In the previous chapter, a probabilistic porous-solid model adequate for the simulation of soil-water retention curves of soils was developed. In this chapter, the model is used to interpret more realistically the results of mercury intrusion porosimetry experiments. Moreover, it is used to obtain the pore size distribution of different soils while using both boundary branches of the retention curve as data. The numerical and experimental comparisons for different soils show that the model approximately reproduces the pore size distribution obtained from mercury intrusion porosimetry tests. Finally, the procedure to adjust the numerical and experimental soil-water retention curves in order to obtain the pore size distribution of soils is presented herein.

In this chapter, the probabilistic porous-solid model is used to determine the mean effective stress of soils at failure. The plot of the deviator stress against the mean effective stress shows a unique failure line for a series of triaxial tests performed at different combinations of the confining net stress and suction for both wetting and drying paths. This result confirms that the proposed effective stress equation is adequate to predict the shear strength of unsaturated soils. It also results in different strengths for wetting and drying paths as the experimental evidence indicates.

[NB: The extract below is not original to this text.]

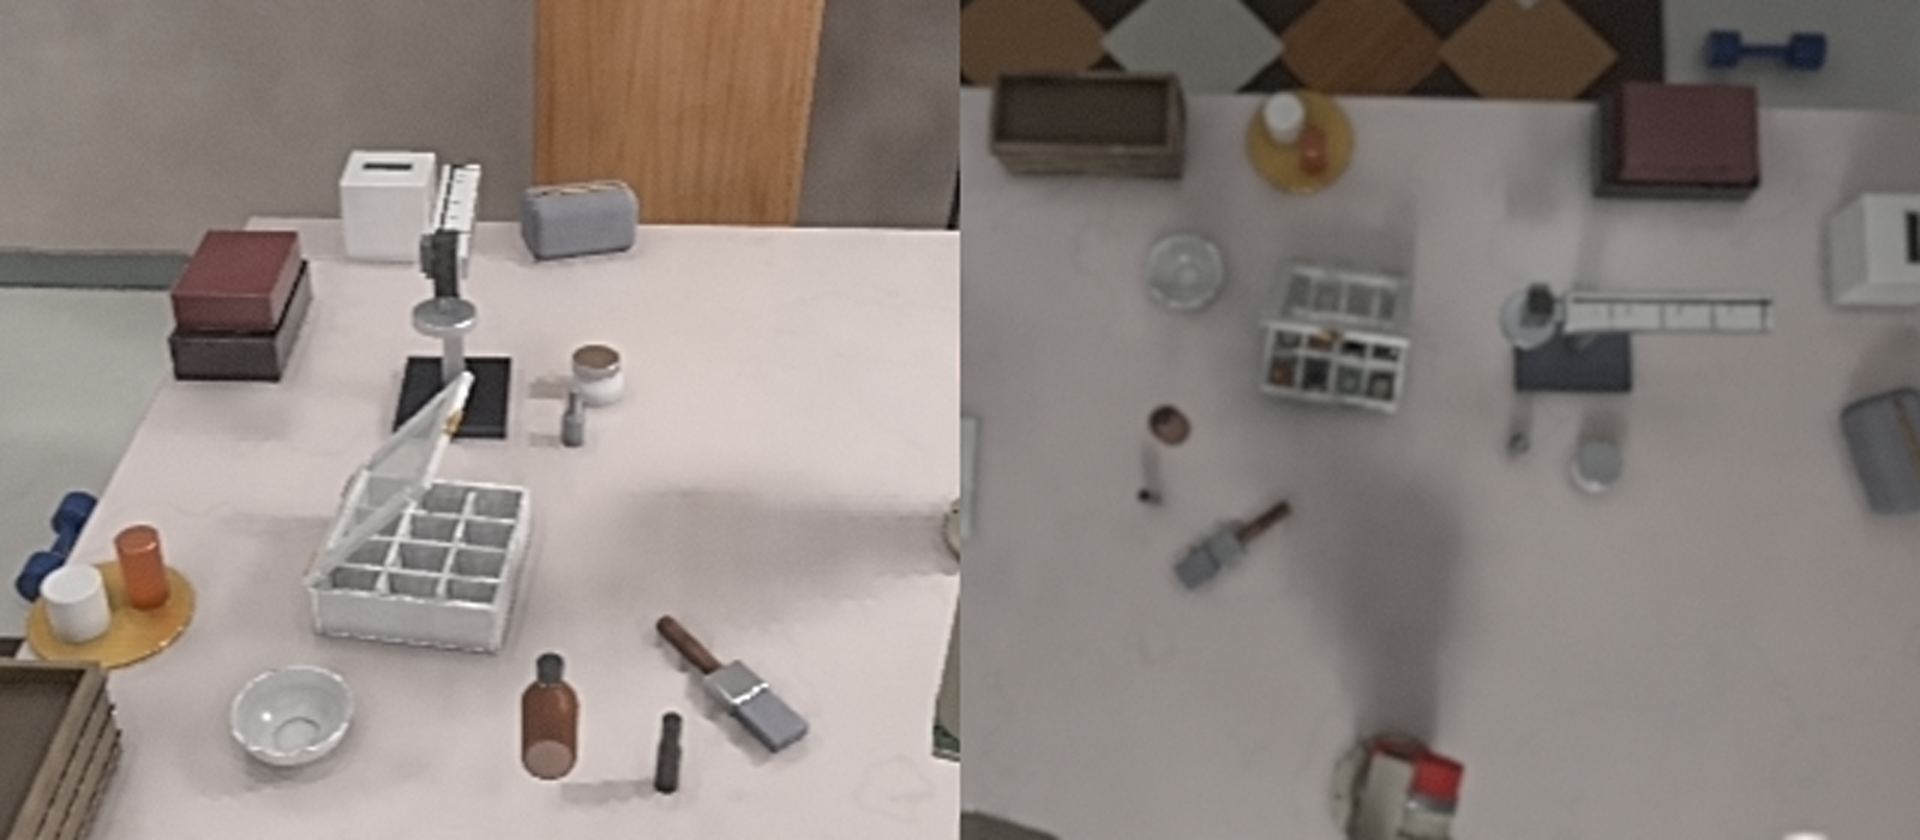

In this chapter, the probabilistic porous-solid model is used to simulate the tensional strength of unsaturated soils tested at different water contents. The strength of unsaturated soils can be split in two parts: one related to the net stress and the other to suction. The strength generated by suction has its origin on the additional contact stresses induced to solid particles by water meniscus. This additional contact stress is called matric suction stress. In that sense, the tensional strength of soils represents the matric suction stress of the material at that particular water content. The numerical and experimental comparisons of the tensional strength of unsaturated soils tested at different water contents show that the probabilistic porous-solid model can simulate this phenomenon with sufficient accuracy.

An equation to account for the volumetric behavior of unsaturated soils is proposed in this chapter. This equation is based on the effective stress principle and results in a unifying framework for the volumetric behavior for both saturated and unsaturated soils. The results of the proposed equation are compared with experimental results published by different researchers. These comparisons show that the equation is adequate to account for wetting-drying and net stress loading-unloading paths. This analysis confirms that the effective stress principle can be applied to the volumetric behavior of unsaturated soils.

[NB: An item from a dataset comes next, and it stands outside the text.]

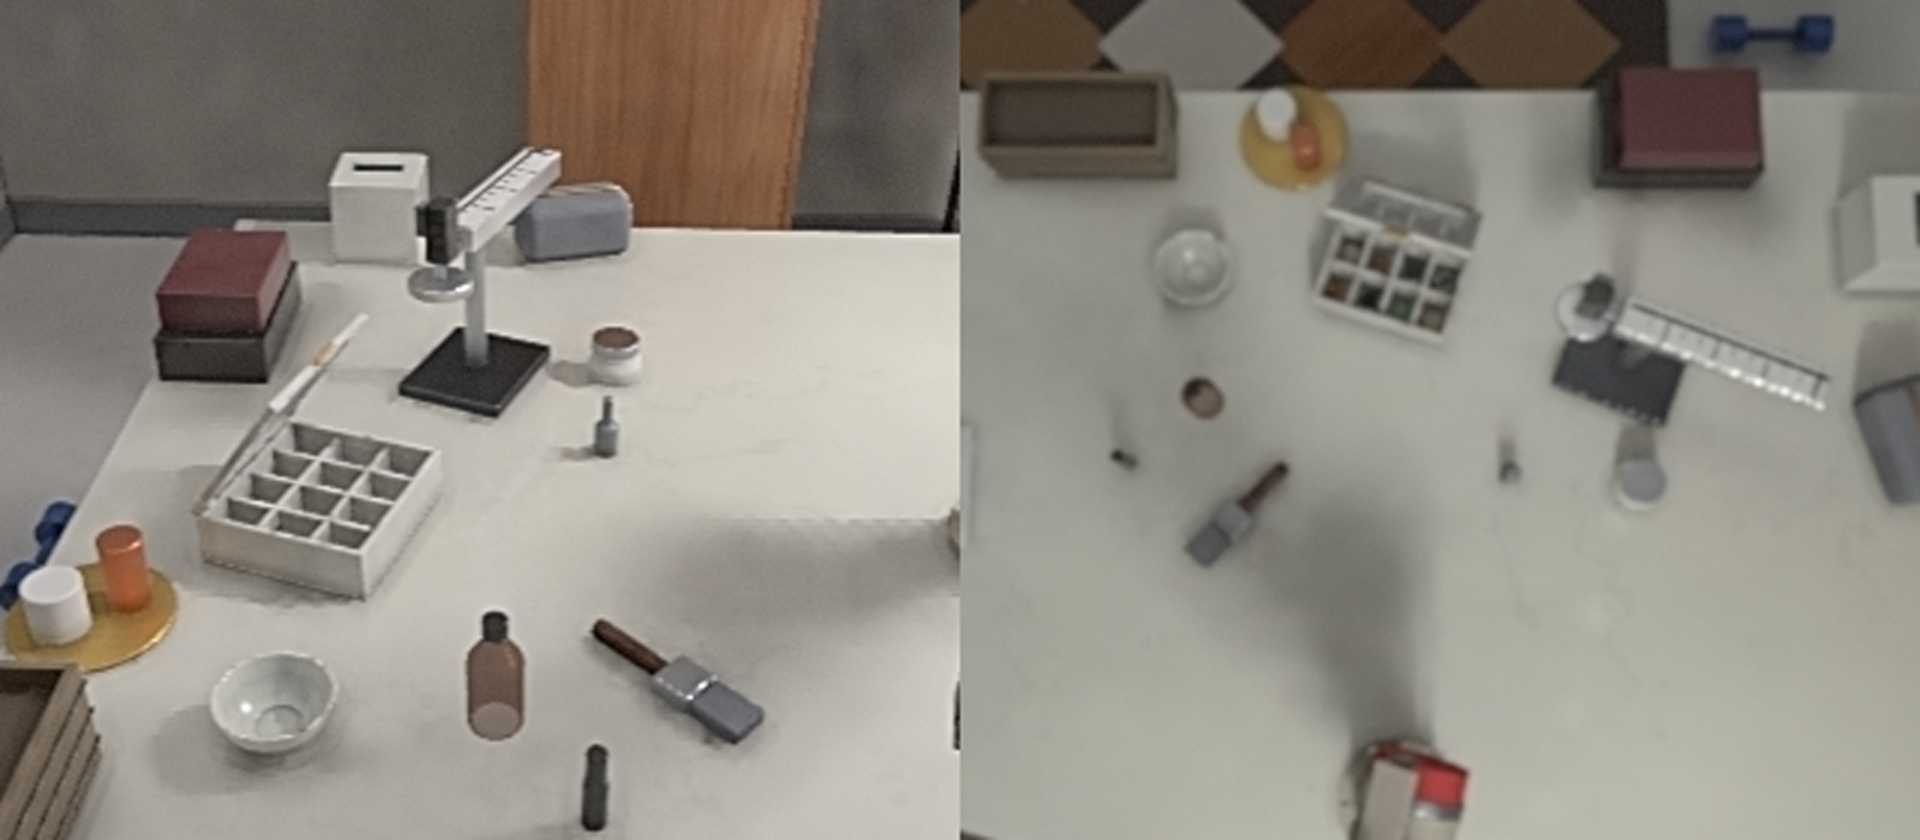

This chapter presents the modeling of the phenomenon of collapse upon wetting using the effective stress equation and the elastoplastic framework proposed in the previous chapter. The probabilistic porous-solid model is used to obtain Bishop’s parameter X and then compute the current effective stress. The proposed framework includes the hysteresis of the SWRC and to some extent the hydro-mechanical coupling of unsaturated soils. This model is able to reproduce some particularities of the phenomenon of collapse upon wetting that other models cannot simulate.

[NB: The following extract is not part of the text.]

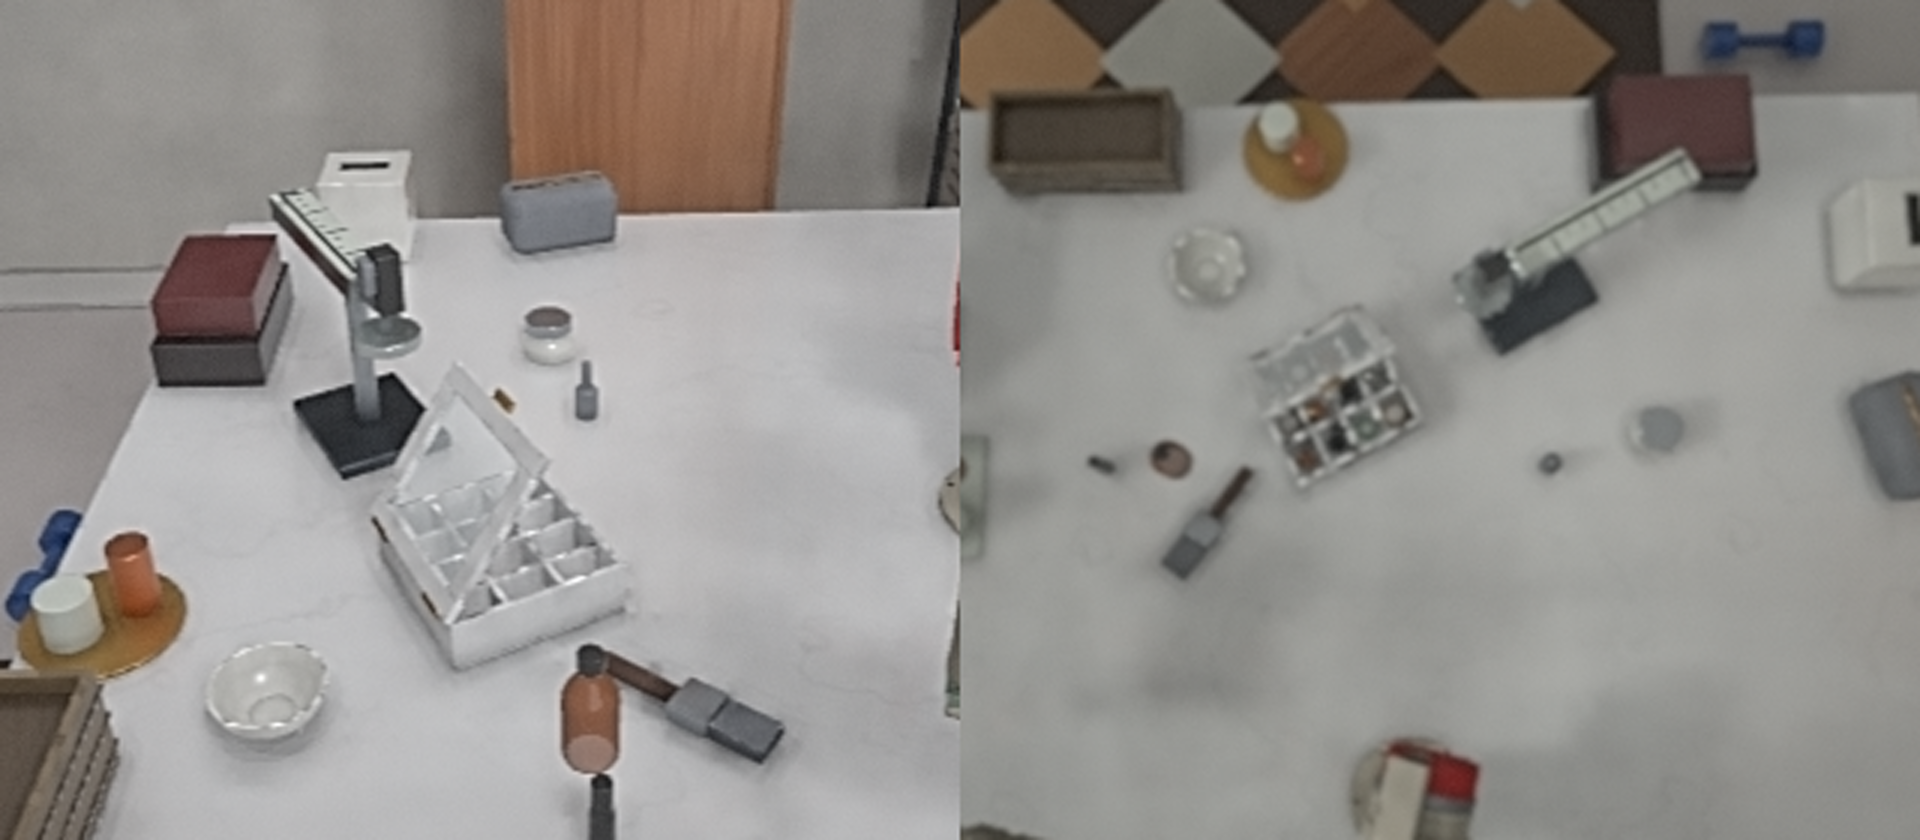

In the previous chapters it has been shown that the principle of effective stress can be applied to the shear strength, the tensional strength and the volumetric behavior of unsaturated soils. This chapter shows that the critical void ratio plotted against the mean effective stress for samples tested at different suctions align parallel to the virgin consolidation line of the material. This means that the critical state concept also applies to unsaturated materials. Taking into account all these results, an elastoplastic framework that can be used to develop general constitutive models for soils including saturated, unsaturated and compacted materials is presented.